The point of all this is simple: Win. In warfare, nothing else matters. If you cannot win clean, win dirty. But win. Our victories are ultimately in humanity’s interests, while our failures nourish monsters.
I'm only seeing one "monster" here.
Today's essential Afstan reading
David Kilcullen gives the most realistic timeline for victory I've seen yet:
As of mid-2008 only about one quarter of Afghanistan was under government control, half was disputed, and the remaining quarter was Taleban-controlled. Should everything go well this year, we will succeed — at best — in stopping the rot, stabilising the country and setting the conditions for progress from next year onwards.
Either way, we can expect at least another year or two of serious combat before we can begin handing over more fully to newly expanded Afghan police and military units; these will become available around 2011 as current schemes to increase their numbers come to fruition. This handover process could take another three to five years, and we may then be in a position, after (say) 2015, to drop back to a mentoring, partnering and overwatch role — a role we may need to maintain for several more years to come.
Don't like the sound of that? Doesn't fit with current Canadian government pledges? As an operations officer counterpart of mine in KAF liked to say, "Suck it up, stringbean."
May 21, 2009
Today's essential Afghan reading
Gilles Dorronsoro (video and PDF are both worth your time), courtesy of Ghosts of Alex. Again, not a lot to disagree with in the analysis.
The Wall Street Journal on a surge-related mistake in Zabul, courtesy of Bill and Bob.
May 20, 2009
"...On a scale that makes your eyeballs go dry"
Never liked the fellow, gotta say, but it's hard to wholly disagree with anything David Frum says, somewhat undiplomatically mind, about Afghanistan in this diavlog.
Not having a lingua franca is a huge, unrecognized obstacle to promoting institution-building that simply wouldn't be an issue except in one of the few countries that had never been colonized by anybody (this would never be as big an issue in Africa, for instance). In Afghanistan right now, for approximately the same risk of life and limb at the hands of insurgents, a schoolteacher makes $60 a month, an ANA general officer officially makes $3-400 a month, and the worst interpreter you can find (I mean, really bad: someone who works in English at about the level I work in Urdu) makes more than $500. And there's still lots of unfilled demand for interpreters. So any Afghans with the education to teach (or manage an office or a business) aren't doing that, and any soldier or policeman who manages to pick up some English leaves the security forces almost immediately for better pastures.
Today's Afstan pieces worth a read
Registan on ISAF information operations. Qatra qatra.
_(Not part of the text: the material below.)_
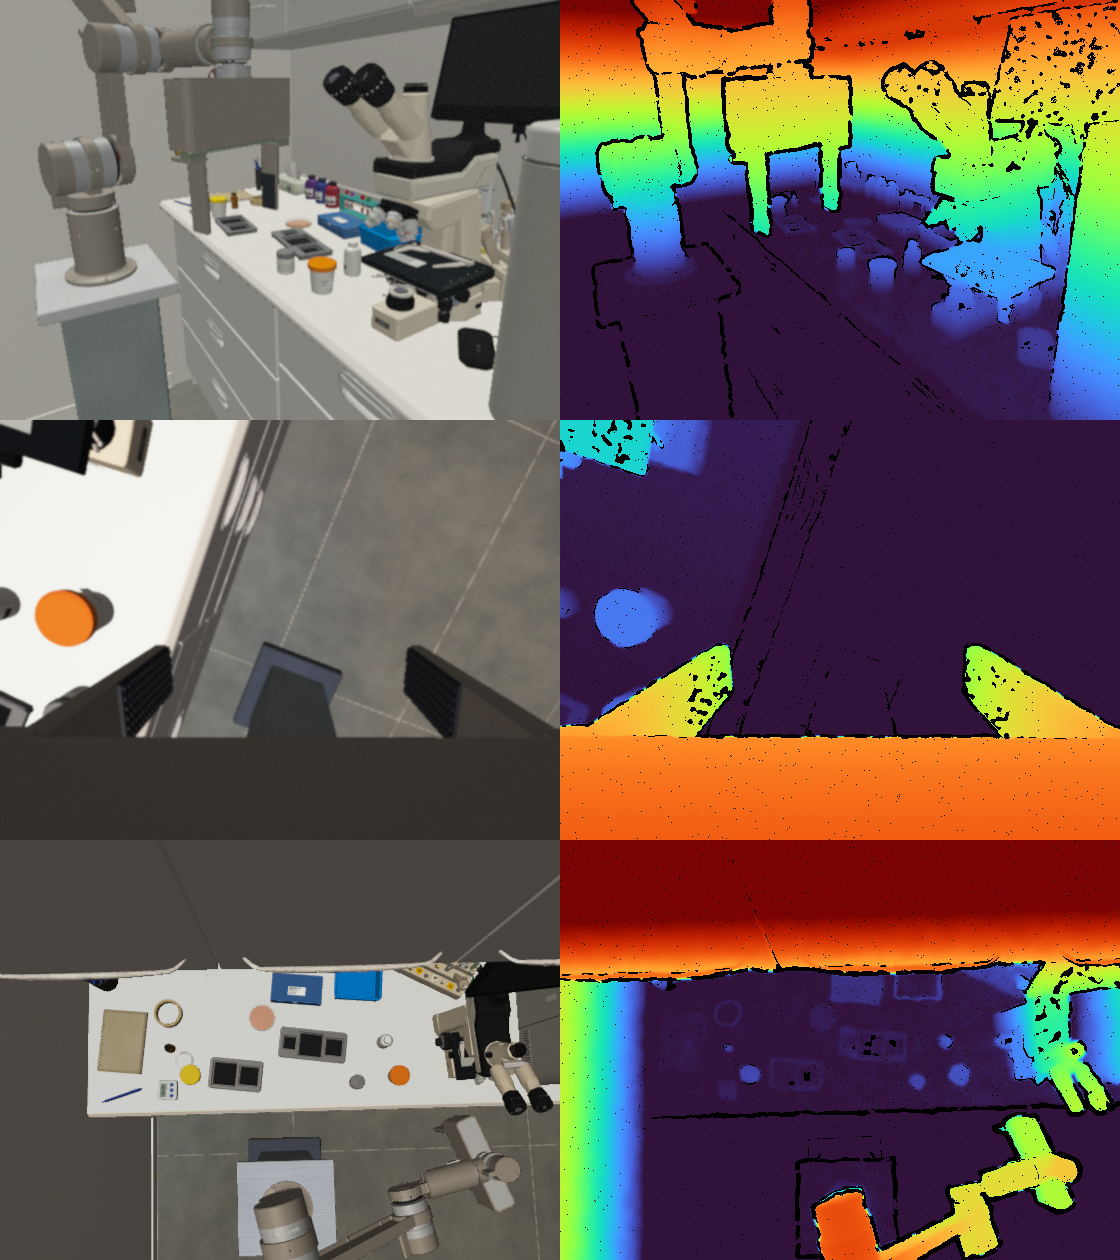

The Globe on using Canadian-hired contractors to teach an ANA junior officer course (story's wrong on the location, though: it's in Kabul, not Kandahar).*
Both more indications, I trust, we are coming to the end of the problem-definition challenge on this one. Let the problem-solving commence.
May 19, 2009
On Nazis and the CJC
I for one find Ezra Levant's ongoing discussion of the Canadian Jewish Congress' support for the Canadian Nazi Party in the mid 1960s fascinating and hope he keeps it up. Back in the early 1990s I covered a few of the Heritage Front-AntiRacist Action street clashes in Toronto as a student journalist, and I confess if I'd known of the previous instance I might have been more likely to call shenanigans on that put-up job, too, as we all later found out we probably should have.
Adventures in indigenous armies
Of 30 rifle magazines recently taken from insurgents’ corpses, at least 17 contained cartridges, or rounds, identical to ammunition the United States had provided to Afghan government forces...
(Personal note: as far as I could tell, there were 2 logical courses of action open for many of those more vulnerable unmentored Afghan police stations in the wilder parts of Kandahar Province: 1. Sell your ammo in exchange for not getting overrun at night. 2. Get overrun and lose the ammo anyway. The end result, at least as far as the ammo was concerned, would have been equivalent.)
Iraq:
Because Iraq's security forces are paid in cash that is passed down the chain of command, many commanders lie about how many soldiers they supervise so they can collect the wages of fictional soldiers...
Also worrisome, U.S. military officials say, is the Iraqi government's failure to spend money on maintenance and spare parts for the vast fleet of armored vehicles and other military equipment the United States has donated to Iraq's armed forces in recent years...
Some pretty obvious and uncomfortable parallels there with a previous indigenous army advisory experiment, should you ever feel like reading/rereading that sorry history.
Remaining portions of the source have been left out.